Ok look up compost photos and tell me
why there are so many hand pictures!

Part Two: How does it work?

When you build a compost pile, you are essentially building a habitat for waste-eating organisms. All the little invertebrates, fungi, and bacteria need a cozy home to live in, and it's your job to build it. It takes 4 ingredients: Carbon (brown waste), Nitrogen (green waste), water, and oxygen. 

It is important to keep the compost aerated, usually by turning it or mixing it thoroughly several times per season. This will allow the microorganisms to breathe. The good bacteria, which do most of the work by eating the carbon and nitrogen, and turning them into nutrients, are all aerobic meaning they require oxygen to breathe. 
If the pile compacts or becomes water-logged, anaerobic bacteria take over and can make the pile very stinky by producing methane.

Fungi will do a lot of work too. They break down the parts that bacteria can't like the fibrous plant structures such as cellulose. Worms and isopods eat partially decomposed plant matter and excrete very fertile waste, i.e, worm castings. 
You may find other "bugs" in your pile as well. Ants help aerate the soil by digging burrows, flies and larvae eat all organic material, as do beetles, slugs, and other insects. This is why it is important to avoid pesticides and other chemicals. You don't want to kill off your cleaning crew!

well, that's kind of cute.

Part Three: Let's get building!

Step one, pick a location. You have to answer this one yourself. You may not want to walk very far to dump your scraps after dinner. You also don't want it against your house as it will attract insects and be relatively moist, which are both bad for homes. A shady space off in a corner is a safe bet. The shade will help prevent it from drying out. 

Step two, build your space. I find a good starter compost bin is 3 (untreated) wood pallets stood on end making 3 adjacent walls. The materials are easy to find for free, can easily be assembled with minimal tools, and honestly looks halfway nice. You could get fancy and build it out of cedar boards which will last longer. If you want, go ahead and buy a kit or a tumbler! Also, you can just build a pile with no structure whatsoever. It's all up to your taste, budget, and skill.
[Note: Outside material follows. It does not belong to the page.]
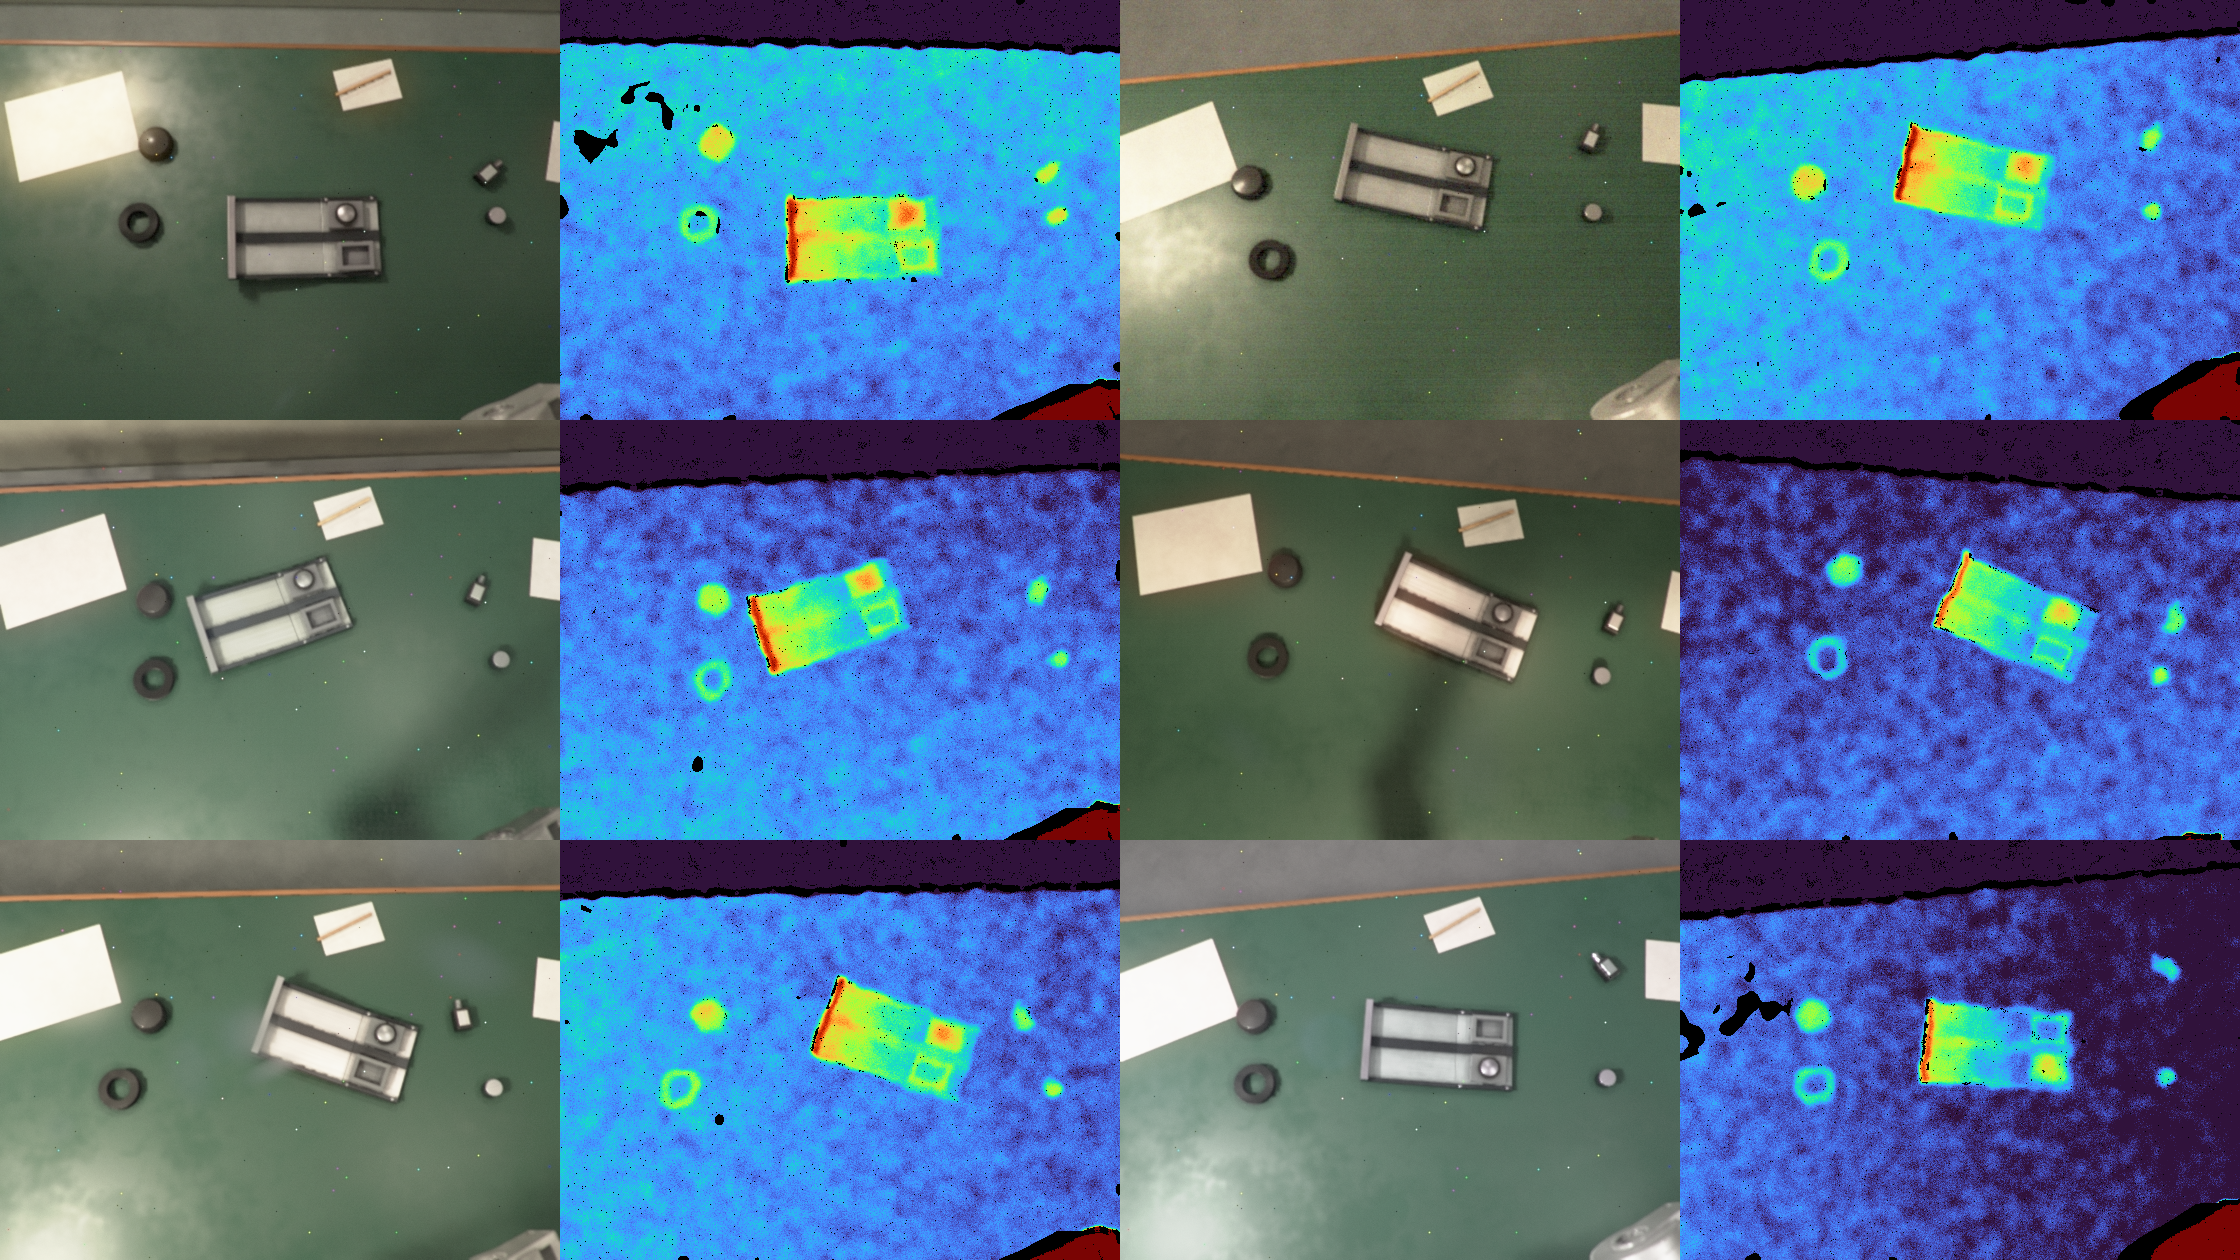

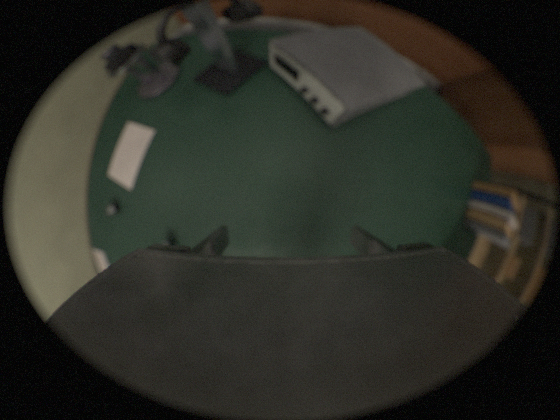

I encourage you to look up designs online. 
Here little plant,
have some hand-dirt!


Step three, assemble the pile. I like to start with a layer of twigs and small diameter branches on the ground, only an inch or two thick. This will give the stack an air space that will allow insects to enter the bottom of the pile. Now you can start adding the browns and greens. The amounts of each are important. If you are a chemist or an industrial composter, your ratio of carbon to nitrogen needs to be between 30:1 and 15:1. If you are reading my blog, you are probably neither of those. My rule of thumb is that I shoot for 2-3 parts brown to 1 part green. If it's not breaking down fast enough, I add more green; if it's starting to smell like trash or rotting fruit, I add more brown. Take note, a properly maintained compost pile should not stink. the balance of nitrogen and carbon allows the bacteria to utilize as much as possible without waste and gasses.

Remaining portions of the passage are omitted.